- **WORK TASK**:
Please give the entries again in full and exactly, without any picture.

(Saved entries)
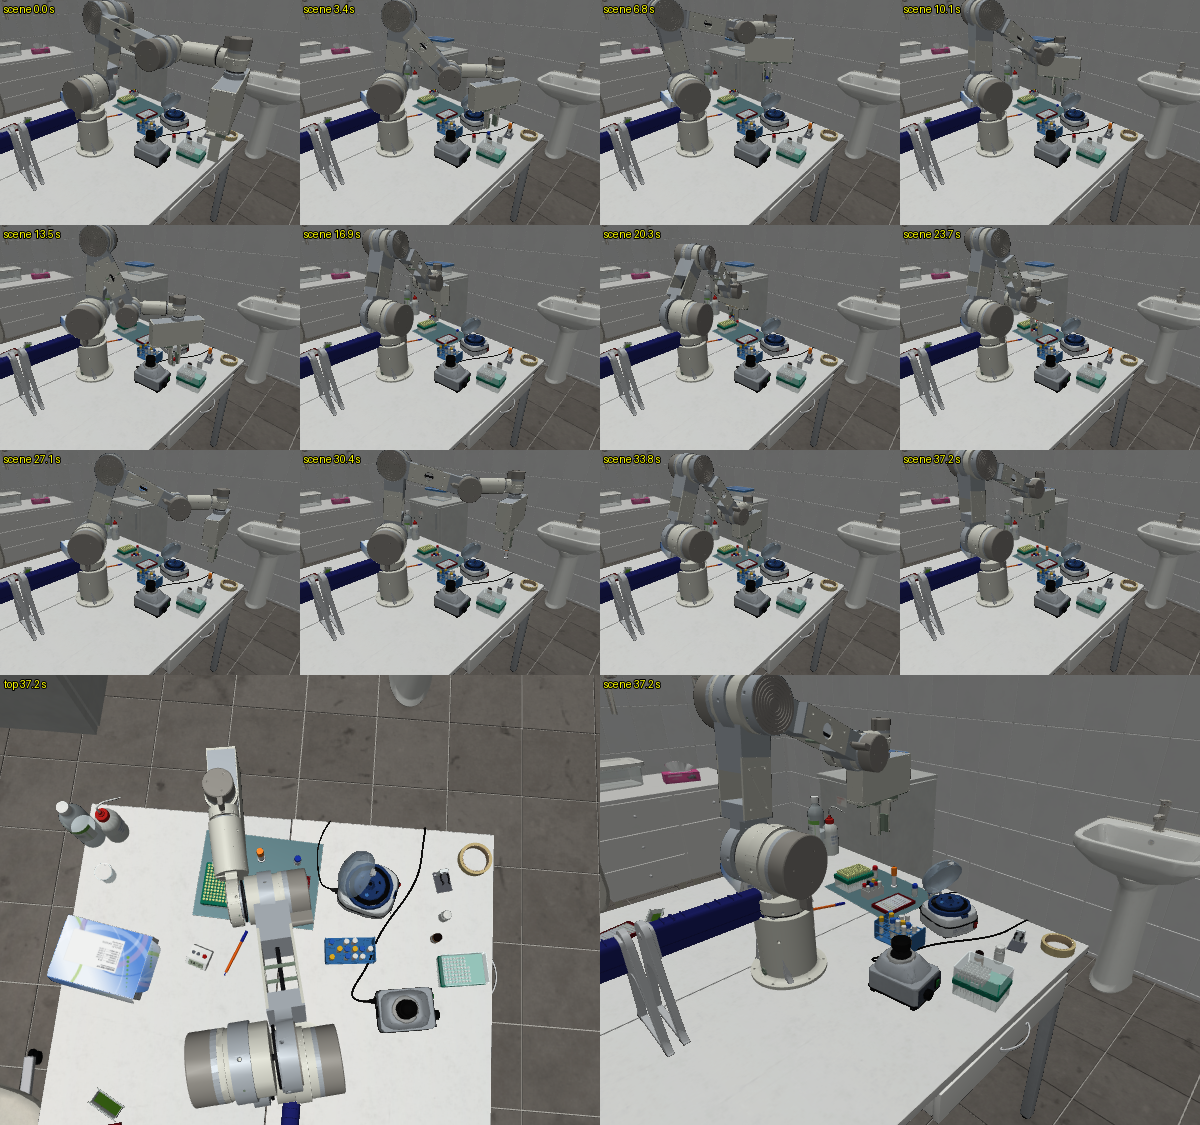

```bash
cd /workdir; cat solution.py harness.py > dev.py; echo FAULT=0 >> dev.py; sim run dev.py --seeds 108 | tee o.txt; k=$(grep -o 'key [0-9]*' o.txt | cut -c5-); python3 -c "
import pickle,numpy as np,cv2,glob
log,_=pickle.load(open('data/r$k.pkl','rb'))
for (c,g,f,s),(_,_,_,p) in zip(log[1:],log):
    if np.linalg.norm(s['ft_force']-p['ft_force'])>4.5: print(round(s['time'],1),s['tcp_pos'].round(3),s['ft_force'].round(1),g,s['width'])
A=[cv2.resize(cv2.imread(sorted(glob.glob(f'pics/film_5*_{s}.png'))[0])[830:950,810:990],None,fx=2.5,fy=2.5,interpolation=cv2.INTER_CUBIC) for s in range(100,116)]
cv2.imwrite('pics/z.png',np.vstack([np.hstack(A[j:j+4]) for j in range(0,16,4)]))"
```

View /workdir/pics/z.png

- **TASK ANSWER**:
```bash
cd /workdir; cat solution.py harness.py > dev.py; echo FAULT=0 >> dev.py; sim run dev.py --seeds 108 | tee o.txt; k=$(grep -o 'key [0-9]*' o.txt | cut -c5-); python3 -c "
import pickle,numpy as np,cv2,glob
log,_=pickle.load(open('data/r$k.pkl','rb'))
for (c,g,f,s),(_,_,_,p) in zip(log[1:],log):
    if np.linalg.norm(s['ft_force']-p['ft_force'])>4.5: print(round(s['time'],1),s['tcp_pos'].round(3),s['ft_force'].round(1),g,s['width'])
A=[cv2.resize(cv2.imread(sorted(glob.glob(f'pics/film_5*_{s}.png'))[0])[830:950,810:990],None,fx=2.5,fy=2.5,interpolation=cv2.INTER_CUBIC) for s in range(100,116)]
cv2.imwrite('pics/z.png',np.vstack([np.hstack(A[j:j+4]) for j in range(0,16,4)]))"
```

View /workdir/pics/z.png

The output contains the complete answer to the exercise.